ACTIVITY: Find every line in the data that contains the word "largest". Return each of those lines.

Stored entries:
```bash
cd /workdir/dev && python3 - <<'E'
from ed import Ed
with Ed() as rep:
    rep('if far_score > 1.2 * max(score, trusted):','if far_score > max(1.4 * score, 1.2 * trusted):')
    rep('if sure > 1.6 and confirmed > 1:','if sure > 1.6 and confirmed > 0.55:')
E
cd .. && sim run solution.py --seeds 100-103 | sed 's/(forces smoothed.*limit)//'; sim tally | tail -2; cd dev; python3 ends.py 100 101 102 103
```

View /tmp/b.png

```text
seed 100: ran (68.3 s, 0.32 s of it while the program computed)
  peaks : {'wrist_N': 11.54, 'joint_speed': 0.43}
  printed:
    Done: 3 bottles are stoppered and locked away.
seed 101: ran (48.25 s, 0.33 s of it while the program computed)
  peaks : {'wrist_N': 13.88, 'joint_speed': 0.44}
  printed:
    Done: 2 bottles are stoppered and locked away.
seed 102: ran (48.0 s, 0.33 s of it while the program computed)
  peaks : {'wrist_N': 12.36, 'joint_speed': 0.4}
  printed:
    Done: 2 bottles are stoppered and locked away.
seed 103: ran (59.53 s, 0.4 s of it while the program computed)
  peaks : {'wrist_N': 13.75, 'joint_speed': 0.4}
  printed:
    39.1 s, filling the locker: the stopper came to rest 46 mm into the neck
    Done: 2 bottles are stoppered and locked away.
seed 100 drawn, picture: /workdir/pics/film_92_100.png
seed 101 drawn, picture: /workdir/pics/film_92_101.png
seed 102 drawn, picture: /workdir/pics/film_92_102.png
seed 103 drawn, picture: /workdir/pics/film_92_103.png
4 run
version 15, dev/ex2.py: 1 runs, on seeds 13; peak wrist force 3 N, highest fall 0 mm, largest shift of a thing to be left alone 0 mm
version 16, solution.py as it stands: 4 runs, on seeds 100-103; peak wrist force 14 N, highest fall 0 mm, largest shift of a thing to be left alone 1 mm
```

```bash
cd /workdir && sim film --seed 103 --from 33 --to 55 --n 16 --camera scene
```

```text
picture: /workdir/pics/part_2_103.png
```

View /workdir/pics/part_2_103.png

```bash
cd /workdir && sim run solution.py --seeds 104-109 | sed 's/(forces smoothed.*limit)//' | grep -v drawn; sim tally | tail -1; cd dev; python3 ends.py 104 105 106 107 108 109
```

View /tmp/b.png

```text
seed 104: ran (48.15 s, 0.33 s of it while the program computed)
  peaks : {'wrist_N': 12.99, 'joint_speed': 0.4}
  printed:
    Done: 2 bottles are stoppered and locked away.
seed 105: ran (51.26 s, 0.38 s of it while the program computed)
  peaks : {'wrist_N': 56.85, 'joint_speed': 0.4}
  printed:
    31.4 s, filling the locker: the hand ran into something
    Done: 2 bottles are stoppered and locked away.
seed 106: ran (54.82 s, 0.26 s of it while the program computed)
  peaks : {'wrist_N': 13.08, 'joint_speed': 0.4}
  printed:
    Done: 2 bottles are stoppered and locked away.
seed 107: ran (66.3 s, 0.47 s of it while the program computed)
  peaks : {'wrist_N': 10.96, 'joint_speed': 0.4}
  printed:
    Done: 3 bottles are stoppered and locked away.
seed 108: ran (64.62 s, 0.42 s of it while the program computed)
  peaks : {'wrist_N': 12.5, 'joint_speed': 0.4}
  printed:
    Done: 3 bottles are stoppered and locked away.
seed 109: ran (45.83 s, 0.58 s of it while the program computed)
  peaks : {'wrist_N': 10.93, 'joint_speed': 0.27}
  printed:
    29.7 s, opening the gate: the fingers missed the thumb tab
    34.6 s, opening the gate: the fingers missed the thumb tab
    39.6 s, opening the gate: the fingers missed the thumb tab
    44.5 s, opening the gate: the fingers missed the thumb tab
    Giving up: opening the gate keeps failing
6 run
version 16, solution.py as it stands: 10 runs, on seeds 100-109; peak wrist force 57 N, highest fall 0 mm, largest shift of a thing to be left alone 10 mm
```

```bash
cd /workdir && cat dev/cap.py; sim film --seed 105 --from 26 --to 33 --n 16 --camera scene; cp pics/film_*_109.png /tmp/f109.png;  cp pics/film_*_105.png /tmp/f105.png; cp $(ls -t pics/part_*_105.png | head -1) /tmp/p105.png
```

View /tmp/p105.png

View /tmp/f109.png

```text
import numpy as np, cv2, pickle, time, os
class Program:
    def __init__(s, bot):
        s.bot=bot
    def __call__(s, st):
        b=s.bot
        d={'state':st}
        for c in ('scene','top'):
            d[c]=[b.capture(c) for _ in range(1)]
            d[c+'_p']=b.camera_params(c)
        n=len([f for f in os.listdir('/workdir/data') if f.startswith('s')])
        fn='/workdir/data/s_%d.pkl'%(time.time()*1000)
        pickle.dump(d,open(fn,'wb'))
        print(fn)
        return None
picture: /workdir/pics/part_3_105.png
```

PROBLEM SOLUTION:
version 15, dev/ex2.py: 1 runs, on seeds 13; peak wrist force 3 N, highest fall 0 mm, largest shift of a thing to be left alone 0 mm
version 16, solution.py as it stands: 4 runs, on seeds 100-103; peak wrist force 14 N, highest fall 0 mm, largest shift of a thing to be left alone 1 mm
version 16, solution.py as it stands: 10 runs, on seeds 100-109; peak wrist force 57 N, highest fall 0 mm, largest shift of a thing to be left alone 10 mm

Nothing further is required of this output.